BBC Creative reimagines football's great moments through fans' everyday objects in its new campaign for the 2026 FIFA World Cup.

The film, titled “Let’s Make It Iconic,” transforms familiar items of football culture—scarves, badges, flags, drums, face paint, and bobbleheads—into animated scenes. Developed by BBC’s in-house creative agency BBC Creative, the campaign was created in collaboration with Blinkink, illustrator Dan Evans, and BAFTA-winning director Nicos Livesey.

The film announces the 2026 World Cup broadcasts while stepping away from classic sports promotion language. Instead of stadium shots, close-ups of star players, or big-match atmosphere, it opts for a handmade world built around fans' celebratory objects. This brings past World Cup memories and the tournament's new stars together in the same visual universe.

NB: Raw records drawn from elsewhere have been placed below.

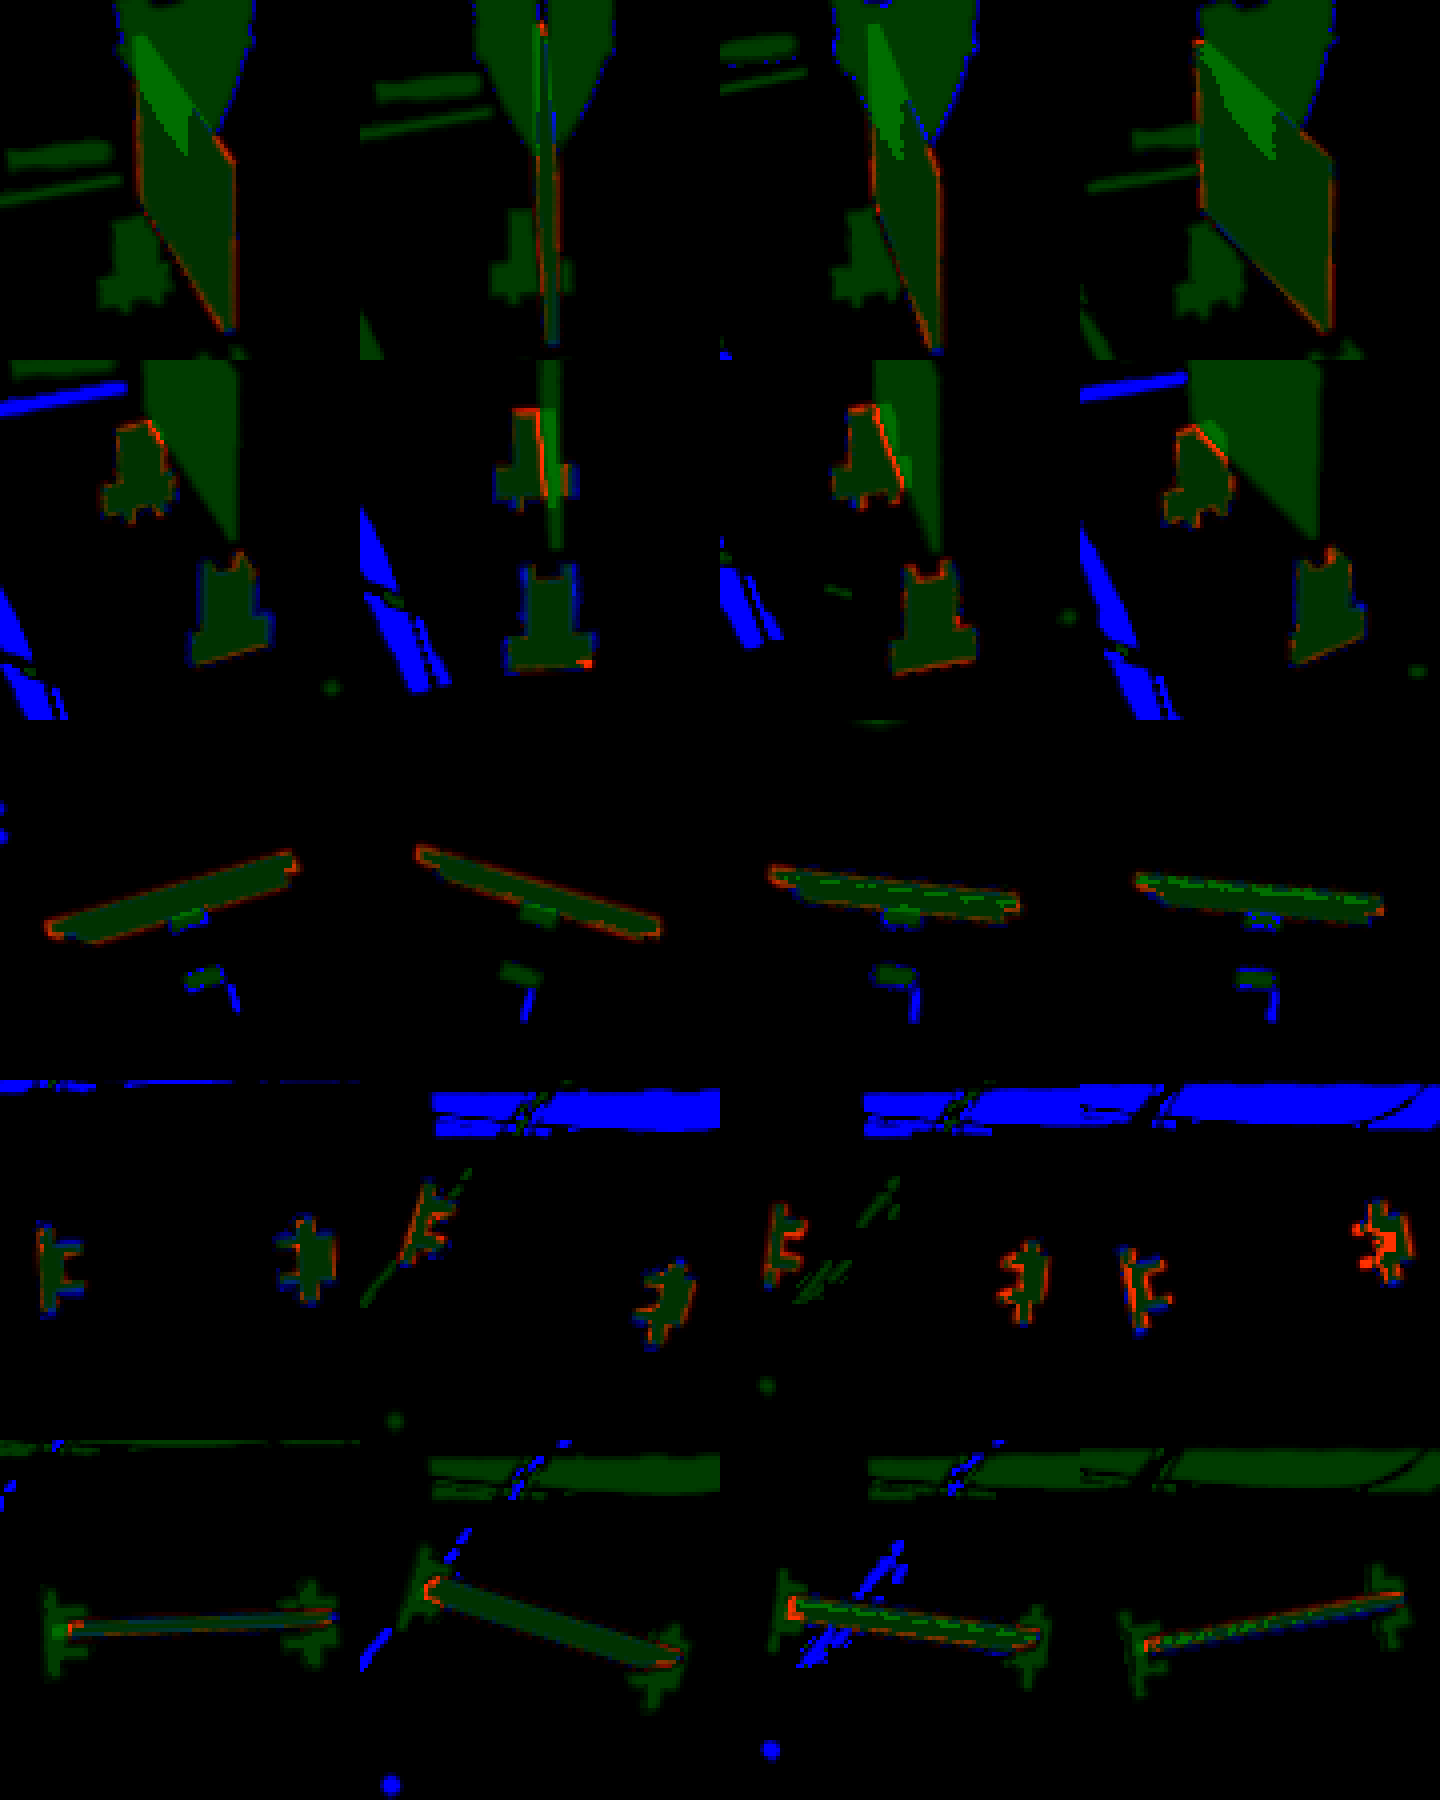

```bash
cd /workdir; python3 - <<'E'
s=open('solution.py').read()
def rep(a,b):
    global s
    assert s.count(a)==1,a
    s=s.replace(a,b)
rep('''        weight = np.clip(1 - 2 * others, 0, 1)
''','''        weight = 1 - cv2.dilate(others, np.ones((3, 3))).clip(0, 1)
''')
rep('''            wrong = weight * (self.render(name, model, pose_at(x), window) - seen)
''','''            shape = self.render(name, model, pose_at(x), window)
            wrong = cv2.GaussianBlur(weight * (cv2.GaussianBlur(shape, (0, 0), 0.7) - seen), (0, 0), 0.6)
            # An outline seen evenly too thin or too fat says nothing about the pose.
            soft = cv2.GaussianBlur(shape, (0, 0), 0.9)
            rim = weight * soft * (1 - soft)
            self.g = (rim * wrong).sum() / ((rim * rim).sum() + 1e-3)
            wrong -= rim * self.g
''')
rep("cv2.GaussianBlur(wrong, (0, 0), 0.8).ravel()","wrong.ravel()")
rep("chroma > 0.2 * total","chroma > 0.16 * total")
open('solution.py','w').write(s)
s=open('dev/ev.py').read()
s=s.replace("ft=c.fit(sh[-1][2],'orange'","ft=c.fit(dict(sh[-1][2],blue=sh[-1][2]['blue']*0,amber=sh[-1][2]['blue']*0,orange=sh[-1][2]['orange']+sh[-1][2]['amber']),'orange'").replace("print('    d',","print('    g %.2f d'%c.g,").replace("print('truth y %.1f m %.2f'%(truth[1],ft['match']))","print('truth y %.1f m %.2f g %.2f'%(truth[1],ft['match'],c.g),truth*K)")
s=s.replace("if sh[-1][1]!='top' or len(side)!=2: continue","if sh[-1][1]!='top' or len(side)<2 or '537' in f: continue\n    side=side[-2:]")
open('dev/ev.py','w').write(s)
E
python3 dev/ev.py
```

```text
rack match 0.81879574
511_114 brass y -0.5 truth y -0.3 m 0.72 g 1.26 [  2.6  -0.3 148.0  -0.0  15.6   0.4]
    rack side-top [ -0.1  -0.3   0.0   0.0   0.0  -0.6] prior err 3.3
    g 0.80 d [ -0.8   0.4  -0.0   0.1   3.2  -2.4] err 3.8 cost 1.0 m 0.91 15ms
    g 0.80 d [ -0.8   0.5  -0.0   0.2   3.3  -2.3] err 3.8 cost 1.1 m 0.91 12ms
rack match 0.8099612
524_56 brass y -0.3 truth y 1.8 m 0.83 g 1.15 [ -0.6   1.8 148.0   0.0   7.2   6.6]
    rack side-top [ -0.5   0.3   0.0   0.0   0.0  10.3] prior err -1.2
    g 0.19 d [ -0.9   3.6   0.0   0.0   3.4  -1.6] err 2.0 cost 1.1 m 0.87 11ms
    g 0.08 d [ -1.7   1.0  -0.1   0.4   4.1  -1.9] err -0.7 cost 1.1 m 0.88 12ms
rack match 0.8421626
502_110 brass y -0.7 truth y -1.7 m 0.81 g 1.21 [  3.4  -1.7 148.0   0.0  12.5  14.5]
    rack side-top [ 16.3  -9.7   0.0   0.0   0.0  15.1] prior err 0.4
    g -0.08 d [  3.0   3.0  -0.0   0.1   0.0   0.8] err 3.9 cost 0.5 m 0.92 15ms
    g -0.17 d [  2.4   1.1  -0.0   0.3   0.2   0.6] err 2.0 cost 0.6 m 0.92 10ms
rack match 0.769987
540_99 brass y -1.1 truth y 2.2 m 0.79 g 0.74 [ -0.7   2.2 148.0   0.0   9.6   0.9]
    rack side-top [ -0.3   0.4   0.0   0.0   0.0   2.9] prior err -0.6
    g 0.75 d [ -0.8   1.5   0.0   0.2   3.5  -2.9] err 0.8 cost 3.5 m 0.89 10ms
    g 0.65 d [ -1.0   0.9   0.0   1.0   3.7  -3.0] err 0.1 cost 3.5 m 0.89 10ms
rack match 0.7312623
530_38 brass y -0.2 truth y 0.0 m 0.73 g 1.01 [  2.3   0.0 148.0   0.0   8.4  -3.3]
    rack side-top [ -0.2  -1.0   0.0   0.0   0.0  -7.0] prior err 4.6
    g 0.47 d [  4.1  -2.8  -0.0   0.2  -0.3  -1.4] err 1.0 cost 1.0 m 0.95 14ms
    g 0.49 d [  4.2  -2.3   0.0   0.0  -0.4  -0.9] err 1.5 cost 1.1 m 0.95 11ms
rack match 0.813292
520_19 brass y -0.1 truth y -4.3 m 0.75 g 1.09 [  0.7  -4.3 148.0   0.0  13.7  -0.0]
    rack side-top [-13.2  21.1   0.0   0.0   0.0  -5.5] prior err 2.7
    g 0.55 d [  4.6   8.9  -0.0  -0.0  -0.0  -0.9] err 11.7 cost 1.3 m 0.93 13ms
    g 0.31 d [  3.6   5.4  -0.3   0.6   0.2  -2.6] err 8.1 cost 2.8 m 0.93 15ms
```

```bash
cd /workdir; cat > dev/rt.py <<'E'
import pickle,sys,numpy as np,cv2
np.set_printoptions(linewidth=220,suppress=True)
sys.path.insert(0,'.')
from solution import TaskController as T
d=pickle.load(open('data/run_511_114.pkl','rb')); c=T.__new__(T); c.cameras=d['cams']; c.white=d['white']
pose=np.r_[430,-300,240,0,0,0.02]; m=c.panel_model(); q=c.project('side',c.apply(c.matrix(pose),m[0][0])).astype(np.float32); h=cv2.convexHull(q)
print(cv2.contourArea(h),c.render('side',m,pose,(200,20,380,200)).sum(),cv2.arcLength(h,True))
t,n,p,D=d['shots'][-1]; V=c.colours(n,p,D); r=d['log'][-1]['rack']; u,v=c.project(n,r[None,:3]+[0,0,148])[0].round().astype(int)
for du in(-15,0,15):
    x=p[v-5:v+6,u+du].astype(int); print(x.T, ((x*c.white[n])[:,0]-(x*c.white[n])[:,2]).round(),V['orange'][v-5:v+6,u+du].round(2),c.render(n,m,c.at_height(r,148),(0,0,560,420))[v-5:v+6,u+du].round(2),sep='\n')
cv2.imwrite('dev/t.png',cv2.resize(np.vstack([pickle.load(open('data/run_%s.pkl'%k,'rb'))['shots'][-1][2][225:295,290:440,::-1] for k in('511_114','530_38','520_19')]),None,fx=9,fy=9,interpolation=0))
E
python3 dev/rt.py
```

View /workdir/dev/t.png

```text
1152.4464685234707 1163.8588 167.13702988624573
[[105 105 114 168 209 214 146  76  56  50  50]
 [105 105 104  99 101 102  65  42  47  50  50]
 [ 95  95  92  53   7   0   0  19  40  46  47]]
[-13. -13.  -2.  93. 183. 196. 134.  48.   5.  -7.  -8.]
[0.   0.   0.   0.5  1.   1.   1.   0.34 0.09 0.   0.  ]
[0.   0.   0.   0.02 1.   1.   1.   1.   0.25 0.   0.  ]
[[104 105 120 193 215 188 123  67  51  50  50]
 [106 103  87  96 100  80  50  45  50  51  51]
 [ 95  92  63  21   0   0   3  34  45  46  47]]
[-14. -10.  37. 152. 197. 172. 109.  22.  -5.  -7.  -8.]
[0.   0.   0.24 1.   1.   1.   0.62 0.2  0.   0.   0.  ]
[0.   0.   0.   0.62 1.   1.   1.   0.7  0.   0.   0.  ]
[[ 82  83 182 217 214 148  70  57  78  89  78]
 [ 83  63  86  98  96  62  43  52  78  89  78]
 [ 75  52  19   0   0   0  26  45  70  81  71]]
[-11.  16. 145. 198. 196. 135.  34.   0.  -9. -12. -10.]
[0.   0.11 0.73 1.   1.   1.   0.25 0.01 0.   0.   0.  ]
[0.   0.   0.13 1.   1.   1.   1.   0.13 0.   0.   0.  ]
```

Fan Objects Transform into “Fanvases”

At the heart of the campaign lies the idea of “fanvases.” BBC Creative turns the objects fans use while experiencing a match into small narrative surfaces. A scarf is no longer just an accessory worn around the neck; it becomes a stage where football memories are embroidered. Badges, flags, drums, and face paints similarly become part of visual transitions linking the past and future.

The film combines live-action, 2D animation, stop-motion, handmade production, and tactile techniques executed in-camera. This blend gives the campaign a physical texture rather than a digital sheen. The visuals lean not toward an overly polished world but toward a handmade, mark-bearing production process.

The production involved knitting experts, enamel badge manufacturers, and stop-motion animators. A significant portion of the film's transitions was designed according to each object's material and movement capabilities. Thus, each object behaves differently: the fabric of the scarf, the surface of the badge, the shape of the drum, and the motion of the bobblehead each create their own visual language.

A Handmade World Cup Film

In an era of increasingly synthetic and overly polished visuals, the campaign highlights craftsmanship. BBC Creative's approach tells the story of a major sports event like the World Cup through fan labor, objects, and textures rather than technological spectacle.

Nicos Livesey from Blinkink describes the film as one of the most technically demanding shoots they've ever undertaken. He notes that each object behaves differently, the transitions required a complex production process, and the sense of vitality largely comes from these imperfections, textures, and fingerprints.

Tom Espezel, creative director at BBC Creative, says that in a time when AI-generated images are proliferating, celebrating the effort and craft behind fan expression has become more important. This approach elevates the film beyond a mere tournament promo, turning it into a narrative focused on the physical and emotional objects of football fandom.

The music used in the film also supports the campaign's atmosphere. Tomora's track “Somewhere Else,” crafted in collaboration with Aurora and Tom Rowlands of The Chemical Brothers, brings the soundscape to the campaign.

BBC's 2026 World Cup Broadcasts Intro Film

“Let’s Make It Iconic” serves as the main campaign film announcing BBC's 2026 FIFA World Cup broadcasts. The tournament coverage will reach audiences via BBC TV, iPlayer, 5 Live, BBC Sounds, the BBC Sport website and app, the new BBC Sport Football YouTube channel, and social media accounts.

The campaign approaches the 2026 tournament—positioned as the biggest World Cup ever held—not just from a match broadcast perspective but through football's memory and fan culture. Iconic moments from the past, future stars, and fan objects all converge within the same film.

BBC Creative's film brings not only the players to the screen but also the way fans experience the match when telling the story of a major sports event. This time, scarves, badges, flags, and face paints are not mere decorations; they become the carriers of the World Cup story.